As described above, according to the present invention, by providing a locking mechanism below the center of rotation for fixing the swing arm and the bonding arm, torque fluctuations in the capillary vertical drive mechanism caused by movement in the Y direction by the XY table can be prevented. Does not occur. Further, by providing the fixing point of the locking mechanism at the center of the electromagnetic solenoid, the attraction force a reaction force does not act on the rotation center. These features enable stable and highly reliable bonding, and can also support high-speed bonding.

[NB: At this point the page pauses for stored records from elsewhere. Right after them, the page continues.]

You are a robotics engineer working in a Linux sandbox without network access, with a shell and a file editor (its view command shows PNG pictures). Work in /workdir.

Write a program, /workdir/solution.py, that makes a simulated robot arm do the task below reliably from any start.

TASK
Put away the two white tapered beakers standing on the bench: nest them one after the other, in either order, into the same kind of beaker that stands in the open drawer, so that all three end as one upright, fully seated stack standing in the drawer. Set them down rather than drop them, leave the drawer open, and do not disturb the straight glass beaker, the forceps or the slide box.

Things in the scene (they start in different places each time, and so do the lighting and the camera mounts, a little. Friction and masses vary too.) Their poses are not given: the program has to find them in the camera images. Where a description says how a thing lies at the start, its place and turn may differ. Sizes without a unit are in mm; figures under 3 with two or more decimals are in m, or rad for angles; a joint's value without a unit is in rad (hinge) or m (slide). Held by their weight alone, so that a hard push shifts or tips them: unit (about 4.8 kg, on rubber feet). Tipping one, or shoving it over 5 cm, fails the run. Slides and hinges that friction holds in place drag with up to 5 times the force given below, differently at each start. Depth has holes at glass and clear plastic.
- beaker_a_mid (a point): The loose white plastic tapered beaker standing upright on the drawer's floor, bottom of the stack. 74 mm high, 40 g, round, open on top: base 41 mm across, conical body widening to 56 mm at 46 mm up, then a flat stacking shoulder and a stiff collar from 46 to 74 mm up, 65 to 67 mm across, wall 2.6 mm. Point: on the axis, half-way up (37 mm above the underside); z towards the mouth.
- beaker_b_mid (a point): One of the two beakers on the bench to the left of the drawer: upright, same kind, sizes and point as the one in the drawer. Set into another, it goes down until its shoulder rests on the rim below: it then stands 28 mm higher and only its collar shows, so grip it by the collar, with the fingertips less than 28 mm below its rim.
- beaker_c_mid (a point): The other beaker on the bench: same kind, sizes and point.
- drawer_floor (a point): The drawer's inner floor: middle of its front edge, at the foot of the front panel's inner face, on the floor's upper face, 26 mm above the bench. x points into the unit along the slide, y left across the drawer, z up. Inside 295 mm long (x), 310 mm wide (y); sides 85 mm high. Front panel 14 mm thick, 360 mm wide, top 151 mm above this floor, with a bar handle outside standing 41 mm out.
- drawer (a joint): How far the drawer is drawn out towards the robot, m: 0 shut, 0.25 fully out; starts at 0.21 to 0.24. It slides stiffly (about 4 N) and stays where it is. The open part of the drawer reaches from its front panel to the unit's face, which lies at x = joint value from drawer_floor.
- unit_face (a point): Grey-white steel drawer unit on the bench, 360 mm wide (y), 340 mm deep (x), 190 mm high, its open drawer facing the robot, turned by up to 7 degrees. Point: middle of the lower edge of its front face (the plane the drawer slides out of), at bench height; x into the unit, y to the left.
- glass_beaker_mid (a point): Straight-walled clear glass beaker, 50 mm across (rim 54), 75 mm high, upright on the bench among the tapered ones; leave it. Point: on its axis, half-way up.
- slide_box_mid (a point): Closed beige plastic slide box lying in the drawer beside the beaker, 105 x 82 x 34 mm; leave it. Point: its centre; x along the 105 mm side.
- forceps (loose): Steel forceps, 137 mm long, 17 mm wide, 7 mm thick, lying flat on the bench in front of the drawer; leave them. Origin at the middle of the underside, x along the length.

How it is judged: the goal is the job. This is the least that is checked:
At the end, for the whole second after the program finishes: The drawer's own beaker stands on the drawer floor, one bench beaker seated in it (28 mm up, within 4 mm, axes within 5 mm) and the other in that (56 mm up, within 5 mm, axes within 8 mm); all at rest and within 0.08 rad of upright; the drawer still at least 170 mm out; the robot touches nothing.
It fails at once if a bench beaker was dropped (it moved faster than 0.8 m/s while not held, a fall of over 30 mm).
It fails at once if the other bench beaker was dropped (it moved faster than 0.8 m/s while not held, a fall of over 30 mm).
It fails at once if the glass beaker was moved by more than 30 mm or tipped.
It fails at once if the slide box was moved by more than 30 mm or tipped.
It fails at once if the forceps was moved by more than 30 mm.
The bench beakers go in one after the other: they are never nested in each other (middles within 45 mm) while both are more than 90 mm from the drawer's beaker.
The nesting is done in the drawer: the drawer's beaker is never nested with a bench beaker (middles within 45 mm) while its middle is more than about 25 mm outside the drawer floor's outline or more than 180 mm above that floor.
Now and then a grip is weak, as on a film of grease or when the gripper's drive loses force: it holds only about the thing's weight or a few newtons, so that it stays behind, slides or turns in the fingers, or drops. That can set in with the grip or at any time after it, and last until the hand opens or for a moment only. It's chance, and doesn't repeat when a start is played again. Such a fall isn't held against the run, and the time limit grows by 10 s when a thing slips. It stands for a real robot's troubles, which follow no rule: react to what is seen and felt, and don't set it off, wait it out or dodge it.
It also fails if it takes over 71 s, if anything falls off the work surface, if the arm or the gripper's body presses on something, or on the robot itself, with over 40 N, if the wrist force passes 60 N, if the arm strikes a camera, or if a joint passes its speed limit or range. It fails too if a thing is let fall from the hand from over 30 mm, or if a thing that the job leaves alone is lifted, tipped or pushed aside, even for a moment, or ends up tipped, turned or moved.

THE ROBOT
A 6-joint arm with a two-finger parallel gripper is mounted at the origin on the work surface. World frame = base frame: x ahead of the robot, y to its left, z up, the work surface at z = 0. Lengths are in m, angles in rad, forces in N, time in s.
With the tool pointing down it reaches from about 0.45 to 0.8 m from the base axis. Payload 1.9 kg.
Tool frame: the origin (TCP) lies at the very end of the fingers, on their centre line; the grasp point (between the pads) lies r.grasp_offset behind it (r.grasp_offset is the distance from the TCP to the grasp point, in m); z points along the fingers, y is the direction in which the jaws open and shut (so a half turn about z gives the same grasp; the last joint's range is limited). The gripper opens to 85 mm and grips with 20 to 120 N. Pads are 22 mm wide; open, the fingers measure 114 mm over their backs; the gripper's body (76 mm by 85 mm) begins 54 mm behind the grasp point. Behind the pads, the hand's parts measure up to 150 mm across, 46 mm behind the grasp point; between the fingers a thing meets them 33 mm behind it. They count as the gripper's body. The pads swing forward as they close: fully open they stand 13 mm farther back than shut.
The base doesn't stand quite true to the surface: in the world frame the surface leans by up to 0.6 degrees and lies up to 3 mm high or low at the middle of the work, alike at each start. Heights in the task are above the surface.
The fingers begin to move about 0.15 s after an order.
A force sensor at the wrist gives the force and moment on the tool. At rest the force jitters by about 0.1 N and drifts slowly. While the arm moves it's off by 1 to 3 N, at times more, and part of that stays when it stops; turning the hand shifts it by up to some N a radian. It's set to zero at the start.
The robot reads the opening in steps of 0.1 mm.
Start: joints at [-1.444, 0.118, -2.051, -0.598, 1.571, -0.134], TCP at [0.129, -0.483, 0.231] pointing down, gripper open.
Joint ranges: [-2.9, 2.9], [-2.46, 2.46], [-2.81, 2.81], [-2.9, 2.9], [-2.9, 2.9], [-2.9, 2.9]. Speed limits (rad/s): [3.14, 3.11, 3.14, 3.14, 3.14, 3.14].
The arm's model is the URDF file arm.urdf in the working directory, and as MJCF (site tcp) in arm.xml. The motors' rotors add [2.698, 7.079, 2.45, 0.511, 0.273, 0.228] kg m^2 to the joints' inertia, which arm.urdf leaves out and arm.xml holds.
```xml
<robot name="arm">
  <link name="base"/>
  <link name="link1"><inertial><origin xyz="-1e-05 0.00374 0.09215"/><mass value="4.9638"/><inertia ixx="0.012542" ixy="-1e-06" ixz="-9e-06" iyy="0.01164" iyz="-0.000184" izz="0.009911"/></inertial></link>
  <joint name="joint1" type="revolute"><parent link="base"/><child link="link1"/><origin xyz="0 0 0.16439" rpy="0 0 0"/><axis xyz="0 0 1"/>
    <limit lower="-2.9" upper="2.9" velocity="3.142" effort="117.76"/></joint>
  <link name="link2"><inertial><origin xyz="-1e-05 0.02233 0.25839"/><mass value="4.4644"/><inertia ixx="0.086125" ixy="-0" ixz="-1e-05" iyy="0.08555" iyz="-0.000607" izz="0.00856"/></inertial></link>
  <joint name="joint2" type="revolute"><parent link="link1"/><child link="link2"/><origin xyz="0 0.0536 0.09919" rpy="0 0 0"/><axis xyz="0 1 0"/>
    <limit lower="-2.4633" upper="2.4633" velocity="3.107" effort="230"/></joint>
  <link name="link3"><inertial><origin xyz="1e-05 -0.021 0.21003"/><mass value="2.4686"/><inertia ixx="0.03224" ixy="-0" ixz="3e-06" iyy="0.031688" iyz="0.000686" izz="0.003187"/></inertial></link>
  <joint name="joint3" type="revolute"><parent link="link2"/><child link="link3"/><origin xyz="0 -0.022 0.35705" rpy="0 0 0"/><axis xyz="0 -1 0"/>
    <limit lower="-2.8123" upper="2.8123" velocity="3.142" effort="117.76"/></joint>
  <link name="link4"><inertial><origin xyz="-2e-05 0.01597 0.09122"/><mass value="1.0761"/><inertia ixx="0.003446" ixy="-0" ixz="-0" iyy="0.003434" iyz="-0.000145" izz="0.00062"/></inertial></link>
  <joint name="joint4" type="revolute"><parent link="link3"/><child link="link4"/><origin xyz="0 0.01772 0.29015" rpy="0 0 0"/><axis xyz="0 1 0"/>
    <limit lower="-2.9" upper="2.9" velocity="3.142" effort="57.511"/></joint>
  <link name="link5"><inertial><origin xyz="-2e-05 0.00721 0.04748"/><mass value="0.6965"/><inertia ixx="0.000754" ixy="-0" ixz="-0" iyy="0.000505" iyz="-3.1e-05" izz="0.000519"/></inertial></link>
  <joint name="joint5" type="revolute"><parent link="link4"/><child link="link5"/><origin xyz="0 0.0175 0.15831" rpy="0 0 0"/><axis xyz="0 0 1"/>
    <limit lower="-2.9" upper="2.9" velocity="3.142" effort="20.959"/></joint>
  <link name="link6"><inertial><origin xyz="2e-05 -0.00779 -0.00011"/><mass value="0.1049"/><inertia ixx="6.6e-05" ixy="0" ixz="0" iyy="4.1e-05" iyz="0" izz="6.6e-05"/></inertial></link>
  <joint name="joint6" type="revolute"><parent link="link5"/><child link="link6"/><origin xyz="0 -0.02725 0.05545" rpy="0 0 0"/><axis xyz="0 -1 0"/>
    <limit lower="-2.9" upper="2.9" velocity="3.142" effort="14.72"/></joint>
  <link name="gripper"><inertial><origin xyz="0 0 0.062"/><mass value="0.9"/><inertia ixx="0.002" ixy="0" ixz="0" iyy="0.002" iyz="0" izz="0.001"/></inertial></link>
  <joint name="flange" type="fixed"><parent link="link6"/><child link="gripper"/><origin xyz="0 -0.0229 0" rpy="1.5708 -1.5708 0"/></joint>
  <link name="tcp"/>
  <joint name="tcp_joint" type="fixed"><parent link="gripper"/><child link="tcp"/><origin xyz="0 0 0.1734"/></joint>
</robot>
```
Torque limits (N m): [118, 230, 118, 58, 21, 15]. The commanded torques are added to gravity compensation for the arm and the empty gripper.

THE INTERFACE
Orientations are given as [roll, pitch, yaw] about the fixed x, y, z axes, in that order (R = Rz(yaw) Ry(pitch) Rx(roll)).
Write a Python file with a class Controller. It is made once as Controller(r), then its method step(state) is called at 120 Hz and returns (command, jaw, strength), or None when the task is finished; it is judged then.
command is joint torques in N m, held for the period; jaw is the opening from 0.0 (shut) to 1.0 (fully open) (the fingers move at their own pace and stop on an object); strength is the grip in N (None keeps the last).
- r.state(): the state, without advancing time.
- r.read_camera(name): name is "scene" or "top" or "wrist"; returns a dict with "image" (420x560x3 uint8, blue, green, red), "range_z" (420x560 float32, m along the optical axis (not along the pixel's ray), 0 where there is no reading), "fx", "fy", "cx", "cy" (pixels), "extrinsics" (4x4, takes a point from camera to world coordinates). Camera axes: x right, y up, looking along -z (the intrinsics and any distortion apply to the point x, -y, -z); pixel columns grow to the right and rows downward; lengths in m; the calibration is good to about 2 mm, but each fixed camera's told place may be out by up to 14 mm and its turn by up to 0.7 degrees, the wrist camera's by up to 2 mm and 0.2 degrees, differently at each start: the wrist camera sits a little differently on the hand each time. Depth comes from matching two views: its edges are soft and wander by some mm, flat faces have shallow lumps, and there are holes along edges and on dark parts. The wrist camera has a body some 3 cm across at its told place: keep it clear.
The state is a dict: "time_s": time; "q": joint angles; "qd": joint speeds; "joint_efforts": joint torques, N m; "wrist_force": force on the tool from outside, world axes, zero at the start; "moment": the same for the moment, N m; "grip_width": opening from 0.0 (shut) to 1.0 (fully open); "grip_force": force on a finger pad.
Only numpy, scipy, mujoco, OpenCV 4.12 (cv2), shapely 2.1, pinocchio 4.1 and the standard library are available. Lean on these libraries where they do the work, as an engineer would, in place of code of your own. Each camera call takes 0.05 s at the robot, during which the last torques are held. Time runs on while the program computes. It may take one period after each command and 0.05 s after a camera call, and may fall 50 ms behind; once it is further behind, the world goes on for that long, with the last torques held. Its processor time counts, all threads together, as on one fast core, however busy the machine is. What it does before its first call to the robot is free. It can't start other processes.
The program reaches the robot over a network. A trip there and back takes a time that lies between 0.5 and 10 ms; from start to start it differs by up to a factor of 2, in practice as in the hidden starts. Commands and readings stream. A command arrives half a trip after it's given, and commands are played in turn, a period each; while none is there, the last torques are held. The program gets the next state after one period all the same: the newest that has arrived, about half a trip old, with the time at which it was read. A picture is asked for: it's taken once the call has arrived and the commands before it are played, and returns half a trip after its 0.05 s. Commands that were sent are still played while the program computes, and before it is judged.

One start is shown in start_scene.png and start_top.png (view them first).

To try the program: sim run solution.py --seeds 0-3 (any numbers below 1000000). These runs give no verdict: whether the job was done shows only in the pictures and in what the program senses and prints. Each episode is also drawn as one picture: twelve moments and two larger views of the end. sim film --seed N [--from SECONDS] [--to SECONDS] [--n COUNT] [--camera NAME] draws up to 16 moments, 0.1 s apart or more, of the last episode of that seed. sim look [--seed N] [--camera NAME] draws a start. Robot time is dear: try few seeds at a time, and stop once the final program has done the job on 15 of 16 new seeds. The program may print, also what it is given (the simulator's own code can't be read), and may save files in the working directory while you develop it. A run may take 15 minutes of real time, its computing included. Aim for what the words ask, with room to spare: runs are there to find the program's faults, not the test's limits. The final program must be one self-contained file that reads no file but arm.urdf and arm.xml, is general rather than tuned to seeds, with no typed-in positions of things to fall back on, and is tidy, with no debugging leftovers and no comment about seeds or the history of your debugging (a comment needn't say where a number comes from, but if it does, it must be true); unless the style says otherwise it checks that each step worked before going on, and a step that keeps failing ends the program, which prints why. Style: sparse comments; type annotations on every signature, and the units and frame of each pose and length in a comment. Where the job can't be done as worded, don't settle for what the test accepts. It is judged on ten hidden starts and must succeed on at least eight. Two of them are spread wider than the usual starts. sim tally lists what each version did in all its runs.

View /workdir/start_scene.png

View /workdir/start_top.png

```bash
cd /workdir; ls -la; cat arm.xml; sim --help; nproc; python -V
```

[Brief explanation of the drawing]

FIG. 1 is a side view showing a capillary vertical drive mechanism of a wire bonding device according to an embodiment of the present invention, FIG. 2 is a detailed side sectional view of section A in FIG. 1, and FIG. 3 is a side view of a conventional wire bonding device. Side schematic diagram showing an example, 4th
The figure is a schematic side view showing a conventional capillary vertical drive mechanism. In the figure, (6) is the capillary, (71 is the bonding arm, (8) is the wire clamper, (9) is the swing arm, (10) is the rotation center, (21) is the electromagnetic solenoid of the locking mechanism, (23) (24) is the plunger of the lock mechanism, (25) is the contact 2, (26) is the insulating ring, (27) is the insulating bushing, (28) is the plunger mounting plate, and (29) is the nut. Note that the same reference numerals in each figure indicate the same members or corresponding parts.

Claims (3)

[Claims] (1) A bonding arm that holds a capillary through which a wire passes inside, a swinging arm to which this bonding arm is rotatably attached and swings, and a bonding arm that is fixed to the swinging arm to suppress vibration of the bonding arm. 1. A wire bonding apparatus, characterized in that the capillary vertical drive mechanism includes a locking mechanism for suppressing the movement of the capillary, and the locking mechanism is provided below the center of rotation of the swinging arm. (2) The locking mechanism includes an electromagnetic solenoid attached to the swinging arm, a plunger attached to the bonding arm and attracted by the electromagnetic solenoid, and a pair inside the solenoid to limit the attraction stroke of the plunger. The wire bonding device according to claim 1, characterized in that the wire bonding device comprises bonding points that are provided on the plunger side and the solenoid side so as to be in contact with each other and that are in contact with each other. (3) The contact point in the locking mechanism also serves as a bonding surface height detection contact for detecting that the capillary has contacted the bonding surface. Wire bonding equipment.